Annemarie Roelofs, violinist and composer with classical training, co-founder of the Canaille Festival in Frankfurt in 1986, plays the trombone, an instrument that is considered by no means a classical “instrument for girls.” As recently as the thirties and forties it was questioned whether women could even handle this instrument. Annemarie Roelofs did not let this daunt her and is today one of the only female trombonists in Europe. Nowadays, she also plays together with the Yugoslavian pianist Elvira Plenar, who got her training as a classical pianist in Zagreb and Graz.
Marilyn Mazur, former dancer with the Creative Dance Theatre, pianist, composer and graduate of the Royal Danish Music Conservatory, is today one of the few women drummers to make an international breakthrough on this – usually considered masculine – instrument. She works with Miles Davis and Wayne Shorter.
The French bass-player Joëlle Léandre belongs to the new generation of musicians (both male and female) who are not restrained by questions of style and – having been trained by John Cage – has at her fingertips a wide repertoire of the 20th century music. In any case, the music played at Canaille no longer has anything to do with what is commonly called jazz. It can most easily be characterized with the term used by the jazz journalist Bert Noglik: “jazz dissidence.” The diverse social and cultural backgrounds of the musicians are also reflected in various ways in their music. The musicians bring in experiences which range from classical music, from the folk-music tradition across pop and rock music to the techniques of modern composed music.
Also exciting at the Canaille Festival was the encounter between the “founding generation” and a second generation of younger musicians like the pianist Elvira Plenar or the saxophonist and flute-player Co Streiff from Switzerland. In contrast to, say, Iréne Schweizer or Maggie Nicols, many of these younger musicians have their roots in classical music.
The French singer and composer Flora St. Loup attended music conservatories in Paris, Vienna and Salzburg. She has written the music for numerous plays and films. Also working “across borders” are the Dutch musicians Maartje ten Hoorn (violin), Maud Sauer (oboe) and Mariëtte Rouppe van der Voort (flute and saxophone), all with classical training and a the same time long “at home” in free improvised music (together with Guus Janssen, Maarteen Altena etc.). Only the German bass guitar player Petra Ilyes comes from the rock and punk tradition and has no trouble finding her way in free improvised music. On the contrary, with her funky and jazz-rock like interludes she supplements and broadens the musical diversity of the “Canailles.”
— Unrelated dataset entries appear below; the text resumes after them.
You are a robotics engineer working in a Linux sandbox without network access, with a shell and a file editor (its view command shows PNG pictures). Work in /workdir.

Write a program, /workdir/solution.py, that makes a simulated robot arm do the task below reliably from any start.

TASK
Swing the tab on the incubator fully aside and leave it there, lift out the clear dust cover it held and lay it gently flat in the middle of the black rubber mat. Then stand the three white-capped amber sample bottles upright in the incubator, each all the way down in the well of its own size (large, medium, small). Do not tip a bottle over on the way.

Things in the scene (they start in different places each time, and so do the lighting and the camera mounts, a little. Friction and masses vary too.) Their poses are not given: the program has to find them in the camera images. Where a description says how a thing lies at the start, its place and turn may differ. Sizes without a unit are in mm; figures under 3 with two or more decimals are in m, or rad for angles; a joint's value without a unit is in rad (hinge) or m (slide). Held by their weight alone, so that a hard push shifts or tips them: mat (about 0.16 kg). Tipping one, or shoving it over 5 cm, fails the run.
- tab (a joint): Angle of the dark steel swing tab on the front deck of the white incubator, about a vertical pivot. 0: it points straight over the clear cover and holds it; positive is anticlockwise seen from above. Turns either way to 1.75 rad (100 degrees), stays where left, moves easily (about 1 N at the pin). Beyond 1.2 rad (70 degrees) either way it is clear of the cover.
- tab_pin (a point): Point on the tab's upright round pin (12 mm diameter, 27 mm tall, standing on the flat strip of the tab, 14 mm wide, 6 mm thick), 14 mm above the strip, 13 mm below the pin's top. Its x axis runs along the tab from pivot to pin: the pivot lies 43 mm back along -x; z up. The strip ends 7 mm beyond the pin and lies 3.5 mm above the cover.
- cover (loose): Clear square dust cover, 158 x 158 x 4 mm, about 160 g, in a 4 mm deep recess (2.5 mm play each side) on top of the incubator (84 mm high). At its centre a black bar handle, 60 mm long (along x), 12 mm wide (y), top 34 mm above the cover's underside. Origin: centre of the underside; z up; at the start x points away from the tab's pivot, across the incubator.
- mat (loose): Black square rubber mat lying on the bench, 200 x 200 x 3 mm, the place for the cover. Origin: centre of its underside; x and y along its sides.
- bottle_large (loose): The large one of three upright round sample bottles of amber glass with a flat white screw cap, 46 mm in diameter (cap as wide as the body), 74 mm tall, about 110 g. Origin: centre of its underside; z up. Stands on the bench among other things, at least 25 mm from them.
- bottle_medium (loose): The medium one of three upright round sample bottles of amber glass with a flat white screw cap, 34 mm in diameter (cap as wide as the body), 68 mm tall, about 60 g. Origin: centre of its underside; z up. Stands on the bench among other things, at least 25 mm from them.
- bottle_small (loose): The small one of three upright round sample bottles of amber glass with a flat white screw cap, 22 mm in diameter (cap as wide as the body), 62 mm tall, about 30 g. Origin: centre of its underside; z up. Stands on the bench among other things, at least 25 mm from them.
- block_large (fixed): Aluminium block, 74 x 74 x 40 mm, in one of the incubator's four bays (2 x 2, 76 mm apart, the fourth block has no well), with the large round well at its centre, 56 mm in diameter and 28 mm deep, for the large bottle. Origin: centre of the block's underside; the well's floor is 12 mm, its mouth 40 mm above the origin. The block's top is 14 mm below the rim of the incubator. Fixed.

“What is really so different when women make music?” is a question that arises time and again. If the still relatively recent history of the European women’s free improvised scene is considered, from the “Feminist Improvising Group” across the “European Women Improvising Group” to the women’s music scene which started primarily in Great Britain and Holland, and finally the Canaille Festivals, the musicians are certainly not concerned with “feminine” aesthetics, but rather – if anything – with “feminist” aesthetics. This claim is especially strong with the “first” generation around the FIG and EWIG. The younger musicians, who have built upon the social and musical achievements of the pioneer generation, have in the meantime developed a new understanding of themselves: They have become more self-confident. For the “first” generation, the time spent playing only with other women was an important step in finding their identity. The common experiences in the struggle for emancipation in private as well as public life, especially as musicians, was the departing point and the heart of what they did: “We improvised our lives, our biographies… our situation at the moment was the basis of what we did” (Maggie Nicols, 1986).
The means of musical expression – and here it is not by chance that the first and second generation come together again – is free improvised music. For it offers the musicians that free room to develop individual styles and to express what they themselves are or want to become. The question of “Feminist Aesthetics” cannot be seen as much in the way the music – for example that of the “Canailles” – “sounds” as in the way they appear on stage and how they deal with each other. Here is where their circumstance and their strategies for getting by in life (even surviving) are reflected most clearly: solidarity, wealth of imagination, self-irony, passion, humor and seriousness. These elements could all be clearly felt during the performances at the Canaille Festival. And also in how the 13 musicians came to an agreement without any one leading figures on both afternoons before the Festival and put together the individual formations (altogether there were 24 different groups, from duo-appearances to entire formations).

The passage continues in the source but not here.